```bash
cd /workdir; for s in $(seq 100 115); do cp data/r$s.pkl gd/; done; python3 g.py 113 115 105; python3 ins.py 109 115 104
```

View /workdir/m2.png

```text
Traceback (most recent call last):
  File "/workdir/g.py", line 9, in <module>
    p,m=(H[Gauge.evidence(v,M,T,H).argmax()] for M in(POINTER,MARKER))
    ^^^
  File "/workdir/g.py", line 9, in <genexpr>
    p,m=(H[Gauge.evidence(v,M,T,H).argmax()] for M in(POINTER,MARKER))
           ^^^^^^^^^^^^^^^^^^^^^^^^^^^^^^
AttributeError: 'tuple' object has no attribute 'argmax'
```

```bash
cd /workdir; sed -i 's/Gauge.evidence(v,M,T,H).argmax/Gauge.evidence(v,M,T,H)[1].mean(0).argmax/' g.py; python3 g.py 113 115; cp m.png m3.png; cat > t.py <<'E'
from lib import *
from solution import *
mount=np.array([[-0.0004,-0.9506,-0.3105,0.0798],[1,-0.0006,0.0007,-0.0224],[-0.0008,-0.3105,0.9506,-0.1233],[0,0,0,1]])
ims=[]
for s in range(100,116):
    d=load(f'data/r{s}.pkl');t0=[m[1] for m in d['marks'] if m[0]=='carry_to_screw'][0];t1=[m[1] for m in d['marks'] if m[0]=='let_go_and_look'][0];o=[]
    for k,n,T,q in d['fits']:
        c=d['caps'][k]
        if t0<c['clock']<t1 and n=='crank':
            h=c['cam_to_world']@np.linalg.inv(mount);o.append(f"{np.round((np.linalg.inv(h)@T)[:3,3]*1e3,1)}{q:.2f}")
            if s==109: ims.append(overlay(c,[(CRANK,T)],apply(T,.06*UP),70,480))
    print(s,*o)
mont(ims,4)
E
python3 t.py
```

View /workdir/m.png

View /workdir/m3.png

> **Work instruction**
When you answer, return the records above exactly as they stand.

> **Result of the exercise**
```bash
cd /workdir; for s in $(seq 100 115); do cp data/r$s.pkl gd/; done; python3 g.py 113 115 105; python3 ins.py 109 115 104
```

View /workdir/m2.png

```text
Traceback (most recent call last):
  File "/workdir/g.py", line 9, in <module>
    p,m=(H[Gauge.evidence(v,M,T,H).argmax()] for M in(POINTER,MARKER))
    ^^^
  File "/workdir/g.py", line 9, in <genexpr>
    p,m=(H[Gauge.evidence(v,M,T,H).argmax()] for M in(POINTER,MARKER))
           ^^^^^^^^^^^^^^^^^^^^^^^^^^^^^^
AttributeError: 'tuple' object has no attribute 'argmax'
```

```bash
cd /workdir; sed -i 's/Gauge.evidence(v,M,T,H).argmax/Gauge.evidence(v,M,T,H)[1].mean(0).argmax/' g.py; python3 g.py 113 115; cp m.png m3.png; cat > t.py <<'E'
from lib import *
from solution import *
mount=np.array([[-0.0004,-0.9506,-0.3105,0.0798],[1,-0.0006,0.0007,-0.0224],[-0.0008,-0.3105,0.9506,-0.1233],[0,0,0,1]])
ims=[]
for s in range(100,116):
    d=load(f'data/r{s}.pkl');t0=[m[1] for m in d['marks'] if m[0]=='carry_to_screw'][0];t1=[m[1] for m in d['marks'] if m[0]=='let_go_and_look'][0];o=[]
    for k,n,T,q in d['fits']:
        c=d['caps'][k]
        if t0<c['clock']<t1 and n=='crank':
            h=c['cam_to_world']@np.linalg.inv(mount);o.append(f"{np.round((np.linalg.inv(h)@T)[:3,3]*1e3,1)}{q:.2f}")
            if s==109: ims.append(overlay(c,[(CRANK,T)],apply(T,.06*UP),70,480))
    print(s,*o)
mont(ims,4)
E
python3 t.py
```

View /workdir/m.png

View /workdir/m3.png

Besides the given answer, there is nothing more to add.